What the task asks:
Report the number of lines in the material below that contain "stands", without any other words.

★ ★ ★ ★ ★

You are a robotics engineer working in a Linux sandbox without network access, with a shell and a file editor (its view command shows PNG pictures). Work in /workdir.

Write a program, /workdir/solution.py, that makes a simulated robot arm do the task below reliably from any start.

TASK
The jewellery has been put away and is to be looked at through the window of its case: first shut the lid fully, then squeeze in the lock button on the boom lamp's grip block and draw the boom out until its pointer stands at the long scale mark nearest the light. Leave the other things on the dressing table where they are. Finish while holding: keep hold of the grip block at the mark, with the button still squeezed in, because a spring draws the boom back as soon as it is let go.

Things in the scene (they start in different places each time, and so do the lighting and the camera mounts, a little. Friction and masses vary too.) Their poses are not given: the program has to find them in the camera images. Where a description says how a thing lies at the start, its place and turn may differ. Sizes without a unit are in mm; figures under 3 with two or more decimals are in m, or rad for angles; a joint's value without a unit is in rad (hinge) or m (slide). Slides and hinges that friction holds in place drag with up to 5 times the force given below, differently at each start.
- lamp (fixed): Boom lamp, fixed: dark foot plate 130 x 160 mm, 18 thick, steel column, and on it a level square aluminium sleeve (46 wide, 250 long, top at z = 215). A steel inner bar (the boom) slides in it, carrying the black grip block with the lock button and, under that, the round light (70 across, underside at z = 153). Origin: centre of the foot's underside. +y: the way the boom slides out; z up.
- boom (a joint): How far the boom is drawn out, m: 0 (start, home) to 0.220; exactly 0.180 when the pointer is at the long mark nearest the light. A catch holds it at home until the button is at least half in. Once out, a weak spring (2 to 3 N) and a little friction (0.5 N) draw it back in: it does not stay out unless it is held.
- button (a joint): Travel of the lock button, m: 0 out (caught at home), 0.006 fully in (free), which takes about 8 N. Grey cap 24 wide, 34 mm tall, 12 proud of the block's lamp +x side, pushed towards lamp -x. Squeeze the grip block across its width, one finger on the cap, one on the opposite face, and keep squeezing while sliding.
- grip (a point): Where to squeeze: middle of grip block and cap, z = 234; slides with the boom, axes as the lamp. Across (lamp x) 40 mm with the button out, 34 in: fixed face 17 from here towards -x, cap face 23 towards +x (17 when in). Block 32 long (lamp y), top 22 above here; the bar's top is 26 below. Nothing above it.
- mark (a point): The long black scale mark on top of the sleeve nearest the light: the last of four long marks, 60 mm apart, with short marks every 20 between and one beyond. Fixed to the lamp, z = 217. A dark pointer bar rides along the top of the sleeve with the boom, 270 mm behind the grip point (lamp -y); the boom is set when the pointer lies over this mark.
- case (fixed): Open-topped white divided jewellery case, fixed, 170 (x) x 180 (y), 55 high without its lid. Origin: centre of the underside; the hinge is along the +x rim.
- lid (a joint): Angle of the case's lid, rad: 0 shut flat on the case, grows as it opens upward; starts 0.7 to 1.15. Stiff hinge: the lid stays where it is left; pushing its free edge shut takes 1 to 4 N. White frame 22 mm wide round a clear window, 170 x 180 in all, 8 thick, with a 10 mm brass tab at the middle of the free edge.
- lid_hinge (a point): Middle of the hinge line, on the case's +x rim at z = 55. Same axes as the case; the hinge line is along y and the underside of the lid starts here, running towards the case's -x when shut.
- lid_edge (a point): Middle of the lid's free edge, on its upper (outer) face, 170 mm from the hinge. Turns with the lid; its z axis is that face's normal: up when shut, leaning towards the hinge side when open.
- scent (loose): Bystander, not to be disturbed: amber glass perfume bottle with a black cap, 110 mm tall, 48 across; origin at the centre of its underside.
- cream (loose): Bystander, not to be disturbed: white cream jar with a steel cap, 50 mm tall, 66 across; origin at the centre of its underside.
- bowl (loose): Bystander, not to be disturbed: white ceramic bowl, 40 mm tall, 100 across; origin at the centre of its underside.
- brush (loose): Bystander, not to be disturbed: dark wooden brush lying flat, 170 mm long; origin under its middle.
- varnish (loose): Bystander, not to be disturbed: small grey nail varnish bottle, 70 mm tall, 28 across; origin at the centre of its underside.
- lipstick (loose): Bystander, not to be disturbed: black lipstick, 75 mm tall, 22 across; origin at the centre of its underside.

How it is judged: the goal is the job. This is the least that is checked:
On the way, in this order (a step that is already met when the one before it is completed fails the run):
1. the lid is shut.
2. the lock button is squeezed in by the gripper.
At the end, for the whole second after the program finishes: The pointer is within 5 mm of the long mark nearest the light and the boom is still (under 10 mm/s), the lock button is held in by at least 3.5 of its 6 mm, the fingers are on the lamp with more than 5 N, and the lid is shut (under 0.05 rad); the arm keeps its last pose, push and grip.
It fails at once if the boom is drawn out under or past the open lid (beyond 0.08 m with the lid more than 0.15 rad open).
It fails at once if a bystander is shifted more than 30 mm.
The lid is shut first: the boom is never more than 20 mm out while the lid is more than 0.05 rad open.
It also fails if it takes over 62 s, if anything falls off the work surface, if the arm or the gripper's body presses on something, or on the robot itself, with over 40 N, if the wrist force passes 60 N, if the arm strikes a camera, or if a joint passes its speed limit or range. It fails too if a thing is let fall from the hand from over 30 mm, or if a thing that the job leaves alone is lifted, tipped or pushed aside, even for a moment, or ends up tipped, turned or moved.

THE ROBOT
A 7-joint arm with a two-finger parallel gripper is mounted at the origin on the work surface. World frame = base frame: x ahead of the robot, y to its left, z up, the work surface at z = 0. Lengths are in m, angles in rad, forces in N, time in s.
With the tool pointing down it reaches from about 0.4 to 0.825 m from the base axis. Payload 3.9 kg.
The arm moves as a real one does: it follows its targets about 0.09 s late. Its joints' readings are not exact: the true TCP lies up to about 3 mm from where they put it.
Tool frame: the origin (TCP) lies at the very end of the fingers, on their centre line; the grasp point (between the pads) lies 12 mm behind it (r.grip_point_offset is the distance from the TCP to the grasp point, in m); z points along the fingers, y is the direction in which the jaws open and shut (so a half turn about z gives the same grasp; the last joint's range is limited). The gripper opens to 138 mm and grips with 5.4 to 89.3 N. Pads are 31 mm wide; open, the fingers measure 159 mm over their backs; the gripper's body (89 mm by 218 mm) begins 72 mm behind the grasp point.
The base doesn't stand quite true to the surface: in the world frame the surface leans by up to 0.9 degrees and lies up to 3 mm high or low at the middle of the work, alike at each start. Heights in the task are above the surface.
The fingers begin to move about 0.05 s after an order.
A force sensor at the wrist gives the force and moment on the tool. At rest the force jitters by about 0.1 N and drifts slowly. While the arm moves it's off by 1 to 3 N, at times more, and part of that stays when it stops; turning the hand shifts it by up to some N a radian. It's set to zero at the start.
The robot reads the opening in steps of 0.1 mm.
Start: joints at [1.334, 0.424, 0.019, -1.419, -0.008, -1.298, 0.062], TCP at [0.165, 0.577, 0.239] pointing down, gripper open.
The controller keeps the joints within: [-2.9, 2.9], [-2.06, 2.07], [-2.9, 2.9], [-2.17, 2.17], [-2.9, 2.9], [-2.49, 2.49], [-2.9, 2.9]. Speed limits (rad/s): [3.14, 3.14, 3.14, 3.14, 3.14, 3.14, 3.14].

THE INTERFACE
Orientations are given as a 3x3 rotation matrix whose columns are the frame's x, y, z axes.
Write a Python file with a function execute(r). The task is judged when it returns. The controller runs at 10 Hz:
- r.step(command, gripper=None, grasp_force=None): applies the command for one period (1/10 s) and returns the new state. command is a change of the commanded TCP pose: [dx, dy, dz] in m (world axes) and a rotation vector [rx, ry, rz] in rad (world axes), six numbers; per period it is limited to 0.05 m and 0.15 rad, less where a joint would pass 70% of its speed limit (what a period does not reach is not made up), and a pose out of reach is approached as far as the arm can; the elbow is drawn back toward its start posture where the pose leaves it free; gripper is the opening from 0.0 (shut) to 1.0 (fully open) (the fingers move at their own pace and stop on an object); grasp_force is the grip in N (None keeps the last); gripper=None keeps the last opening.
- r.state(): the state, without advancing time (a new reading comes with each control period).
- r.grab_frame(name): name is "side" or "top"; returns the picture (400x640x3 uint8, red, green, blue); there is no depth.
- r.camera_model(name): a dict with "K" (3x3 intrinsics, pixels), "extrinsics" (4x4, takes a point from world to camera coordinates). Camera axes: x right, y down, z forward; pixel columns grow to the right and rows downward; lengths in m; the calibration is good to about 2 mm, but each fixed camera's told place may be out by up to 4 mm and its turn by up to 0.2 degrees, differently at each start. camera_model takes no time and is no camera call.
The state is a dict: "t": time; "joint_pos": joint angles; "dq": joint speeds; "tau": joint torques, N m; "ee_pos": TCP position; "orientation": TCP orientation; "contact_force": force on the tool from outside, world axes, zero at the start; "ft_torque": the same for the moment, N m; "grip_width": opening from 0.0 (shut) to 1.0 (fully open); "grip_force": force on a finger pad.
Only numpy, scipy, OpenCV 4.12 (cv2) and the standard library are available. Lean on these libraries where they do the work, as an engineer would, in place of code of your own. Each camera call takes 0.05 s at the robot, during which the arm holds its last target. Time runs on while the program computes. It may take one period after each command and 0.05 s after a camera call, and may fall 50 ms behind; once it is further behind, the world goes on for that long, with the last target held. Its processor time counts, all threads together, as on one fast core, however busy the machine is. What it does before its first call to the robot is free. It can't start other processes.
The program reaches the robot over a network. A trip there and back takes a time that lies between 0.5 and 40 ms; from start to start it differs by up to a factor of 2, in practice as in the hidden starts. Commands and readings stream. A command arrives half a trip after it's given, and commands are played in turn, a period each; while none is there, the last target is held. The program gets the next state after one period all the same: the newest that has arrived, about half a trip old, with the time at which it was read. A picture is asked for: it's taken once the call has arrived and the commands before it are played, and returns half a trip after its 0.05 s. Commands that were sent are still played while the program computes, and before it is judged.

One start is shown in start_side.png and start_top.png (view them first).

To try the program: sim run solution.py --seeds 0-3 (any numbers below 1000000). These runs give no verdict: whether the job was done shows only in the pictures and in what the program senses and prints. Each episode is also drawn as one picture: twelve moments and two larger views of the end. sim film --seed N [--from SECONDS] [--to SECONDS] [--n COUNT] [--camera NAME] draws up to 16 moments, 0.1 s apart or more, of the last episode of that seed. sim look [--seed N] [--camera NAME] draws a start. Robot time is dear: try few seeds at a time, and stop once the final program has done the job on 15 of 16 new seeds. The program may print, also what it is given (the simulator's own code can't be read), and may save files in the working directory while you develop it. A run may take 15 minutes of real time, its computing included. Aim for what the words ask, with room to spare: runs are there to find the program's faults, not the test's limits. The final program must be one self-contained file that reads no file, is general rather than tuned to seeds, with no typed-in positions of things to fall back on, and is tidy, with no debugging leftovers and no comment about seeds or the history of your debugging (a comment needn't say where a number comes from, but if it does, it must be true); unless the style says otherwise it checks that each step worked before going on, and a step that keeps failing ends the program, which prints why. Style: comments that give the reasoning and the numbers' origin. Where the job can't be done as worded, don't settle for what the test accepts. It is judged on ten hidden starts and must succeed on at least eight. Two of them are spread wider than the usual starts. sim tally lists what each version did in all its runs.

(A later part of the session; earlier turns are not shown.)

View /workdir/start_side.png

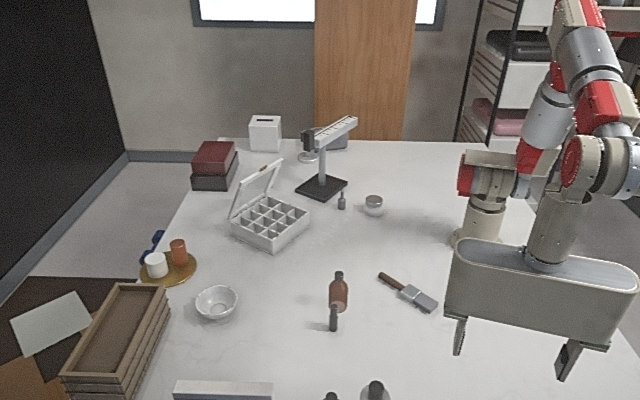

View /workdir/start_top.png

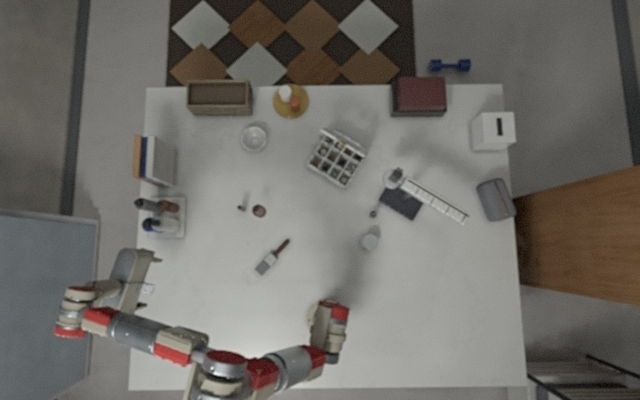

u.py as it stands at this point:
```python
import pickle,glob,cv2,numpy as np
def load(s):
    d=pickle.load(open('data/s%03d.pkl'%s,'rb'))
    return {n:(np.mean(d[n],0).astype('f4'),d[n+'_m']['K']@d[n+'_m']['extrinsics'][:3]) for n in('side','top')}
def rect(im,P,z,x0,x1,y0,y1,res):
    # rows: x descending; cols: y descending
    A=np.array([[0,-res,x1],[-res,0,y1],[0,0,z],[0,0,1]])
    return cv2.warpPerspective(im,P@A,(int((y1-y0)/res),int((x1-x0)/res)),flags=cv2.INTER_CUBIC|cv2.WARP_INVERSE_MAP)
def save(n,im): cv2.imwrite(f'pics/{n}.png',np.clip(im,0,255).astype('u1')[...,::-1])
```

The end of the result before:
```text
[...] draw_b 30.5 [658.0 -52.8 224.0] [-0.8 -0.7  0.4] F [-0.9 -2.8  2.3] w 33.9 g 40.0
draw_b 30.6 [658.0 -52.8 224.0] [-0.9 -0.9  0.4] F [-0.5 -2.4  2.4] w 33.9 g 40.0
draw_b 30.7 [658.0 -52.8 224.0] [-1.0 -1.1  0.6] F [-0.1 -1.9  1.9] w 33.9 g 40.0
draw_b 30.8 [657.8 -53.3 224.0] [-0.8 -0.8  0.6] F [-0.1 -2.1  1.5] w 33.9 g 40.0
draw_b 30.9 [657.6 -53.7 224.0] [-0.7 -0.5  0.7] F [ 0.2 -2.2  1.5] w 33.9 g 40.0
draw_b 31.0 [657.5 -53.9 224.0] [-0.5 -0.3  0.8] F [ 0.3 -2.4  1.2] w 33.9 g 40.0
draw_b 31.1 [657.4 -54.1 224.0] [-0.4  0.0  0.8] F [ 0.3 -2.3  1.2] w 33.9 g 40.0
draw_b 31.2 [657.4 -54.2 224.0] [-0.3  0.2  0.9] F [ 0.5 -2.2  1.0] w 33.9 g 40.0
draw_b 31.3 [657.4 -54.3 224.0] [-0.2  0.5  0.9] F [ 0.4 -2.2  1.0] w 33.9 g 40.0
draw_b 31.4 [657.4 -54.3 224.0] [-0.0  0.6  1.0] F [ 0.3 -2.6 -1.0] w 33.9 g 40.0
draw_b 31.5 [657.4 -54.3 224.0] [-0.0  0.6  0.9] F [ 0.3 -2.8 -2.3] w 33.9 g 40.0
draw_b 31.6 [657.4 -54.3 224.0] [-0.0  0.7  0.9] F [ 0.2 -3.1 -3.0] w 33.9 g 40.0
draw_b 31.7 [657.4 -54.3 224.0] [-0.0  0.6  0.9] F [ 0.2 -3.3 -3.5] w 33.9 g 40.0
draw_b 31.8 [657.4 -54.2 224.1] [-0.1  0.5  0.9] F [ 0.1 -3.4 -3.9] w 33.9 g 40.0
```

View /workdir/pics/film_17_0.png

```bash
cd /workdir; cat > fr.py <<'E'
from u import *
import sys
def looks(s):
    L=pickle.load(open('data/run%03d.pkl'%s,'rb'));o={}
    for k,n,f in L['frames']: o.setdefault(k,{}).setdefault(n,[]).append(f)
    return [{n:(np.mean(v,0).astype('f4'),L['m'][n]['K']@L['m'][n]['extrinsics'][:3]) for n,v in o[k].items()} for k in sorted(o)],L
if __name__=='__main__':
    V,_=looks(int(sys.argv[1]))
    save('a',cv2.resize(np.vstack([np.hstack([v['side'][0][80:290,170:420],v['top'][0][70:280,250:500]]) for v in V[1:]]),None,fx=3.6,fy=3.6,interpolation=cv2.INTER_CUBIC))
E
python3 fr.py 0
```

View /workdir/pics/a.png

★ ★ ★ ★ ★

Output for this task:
2